I operate this by turning the power supply on and off. In the future I'll put a Darlington between C1 and V1. It SEEMS to work and not damage anything even when I force the plates apart, so that's good, hopefully I'm not doing anything nasty to the power supply. I still need to look at this with a scope to make sure.

I did have the idea of putting my own inductor in series with L1. This would act to limit current changes caused by L1's inductance changing. Not sure if I'll do that.

  • \$\begingroup\$ Good question, to which I don't know the answer, but have you tried measuring what happens? \$\endgroup\$ Dec 5, 2014 at 6:03
  • \$\begingroup\$ Well, I believe I'd want a scope for that, and I've never used one.

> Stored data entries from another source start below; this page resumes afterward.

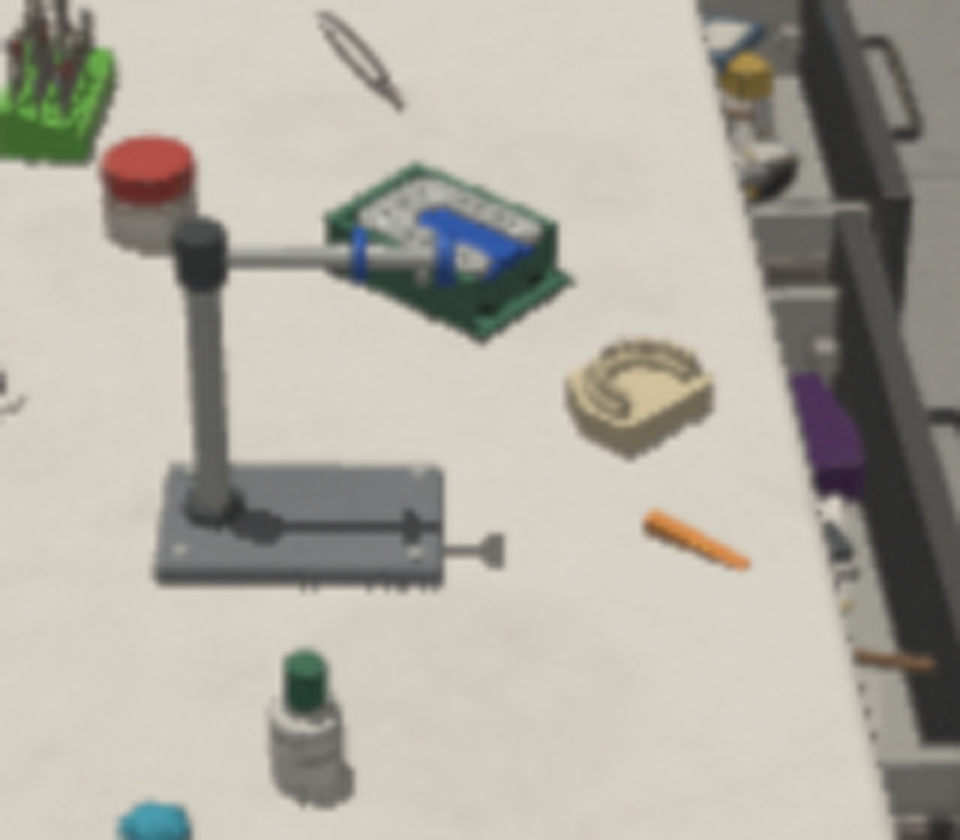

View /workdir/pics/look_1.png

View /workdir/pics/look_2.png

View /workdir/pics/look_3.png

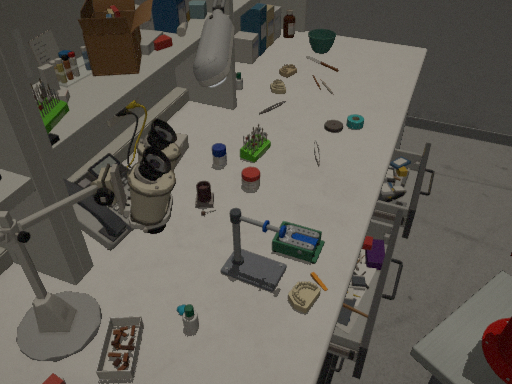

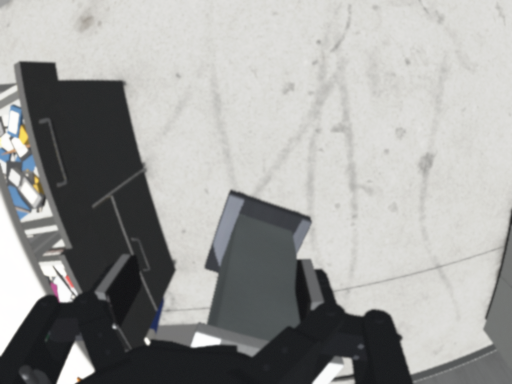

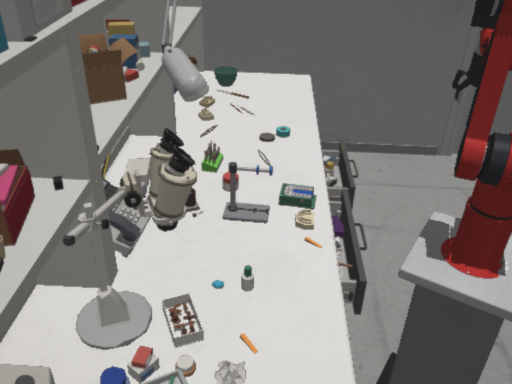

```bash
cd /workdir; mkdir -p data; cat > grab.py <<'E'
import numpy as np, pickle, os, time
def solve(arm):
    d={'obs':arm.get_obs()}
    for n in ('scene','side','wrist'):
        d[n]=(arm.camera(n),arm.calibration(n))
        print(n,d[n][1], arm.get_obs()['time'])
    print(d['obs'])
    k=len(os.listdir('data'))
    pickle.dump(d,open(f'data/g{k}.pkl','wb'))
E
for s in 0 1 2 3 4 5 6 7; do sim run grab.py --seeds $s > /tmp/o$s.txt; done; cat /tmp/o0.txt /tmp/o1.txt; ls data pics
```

The one I'd be using would not be mine, and so I'd REALLY rather not damage it. How big are EMF kickbacks? I could start with a Megohm:Ohm voltage divider and work my way down, but I'm not even sure these voltages won't make the resistors fail short. I'm really out of my depth. I'd be happy to test and report back if I had some advice on a process. \$\endgroup\$
    – Ed Krohne
    Dec 5, 2014 at 9:50
  • \$\begingroup\$ Umm, English is not my native language, can you tell more detail about "holding magnet", or some links are just OK.:) \$\endgroup\$
    – diverger
    Dec 5, 2014 at 10:01
  • \$\begingroup\$ catalog.apwcompany.com/viewitems/electromagnets/…? Here it is. Pass current through it, and it turns into a magnet which can hold to a strike plate (also linked on that page). They can be used to pick up and release anything with a strike plate mounted on it. \$\endgroup\$
    – Ed Krohne
    Dec 5, 2014 at 10:13
  • \$\begingroup\$ Work is done when you pull two stationary magnets apart too: the energy is in the form of increased potential energy between the two magnets. I don't think it's any different if one or both parts are electromagnets. \$\endgroup\$ Dec 5, 2014 at 10:57

2 Answers 2


You may know the formula

$$ U_L(t)=\,L\frac{dI}{dt} $$ for the voltage over an inductor.

  • One consequence: if you stop the current flow through an inductor, e.g. by a switch, you get a high voltage peak, which may damage things.

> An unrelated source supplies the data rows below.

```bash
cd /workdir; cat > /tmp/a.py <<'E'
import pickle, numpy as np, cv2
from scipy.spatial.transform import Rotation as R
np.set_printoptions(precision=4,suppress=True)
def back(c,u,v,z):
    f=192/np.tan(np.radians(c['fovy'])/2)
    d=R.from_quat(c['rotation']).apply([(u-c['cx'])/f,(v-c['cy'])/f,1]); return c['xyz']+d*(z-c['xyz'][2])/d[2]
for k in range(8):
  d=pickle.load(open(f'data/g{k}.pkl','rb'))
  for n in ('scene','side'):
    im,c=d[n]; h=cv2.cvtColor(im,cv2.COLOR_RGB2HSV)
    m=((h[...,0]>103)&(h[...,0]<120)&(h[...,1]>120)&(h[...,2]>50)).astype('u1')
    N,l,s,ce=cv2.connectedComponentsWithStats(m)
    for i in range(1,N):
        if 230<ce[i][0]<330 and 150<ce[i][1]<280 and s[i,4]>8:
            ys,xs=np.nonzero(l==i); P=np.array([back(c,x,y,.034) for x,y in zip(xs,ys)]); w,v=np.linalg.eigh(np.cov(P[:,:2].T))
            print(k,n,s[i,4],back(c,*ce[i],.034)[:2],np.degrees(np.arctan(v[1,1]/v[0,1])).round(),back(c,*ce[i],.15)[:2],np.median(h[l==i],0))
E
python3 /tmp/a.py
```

However, this formula comes from the change of magnetic flux over time:


where L is considered constant over time. If not, you get

$$ U_L(t)=L\frac{dI}{dt}+I\frac{dL}{dt}$$

The problem is that you have no idea how the inductivity L changes over time. It will change non-linear over distance between coil and plate. Also, force on the plate increases when it's near the coil, so the speed does, leading to an even higher change of L.

Even if we assume a linearity over time, the solution of the equation is ugly.

I tried to write a simulation allowing to specify the behavior of L over time, but I have to think about the result, as I'm currently not sure if it makes sense. I'll let you know.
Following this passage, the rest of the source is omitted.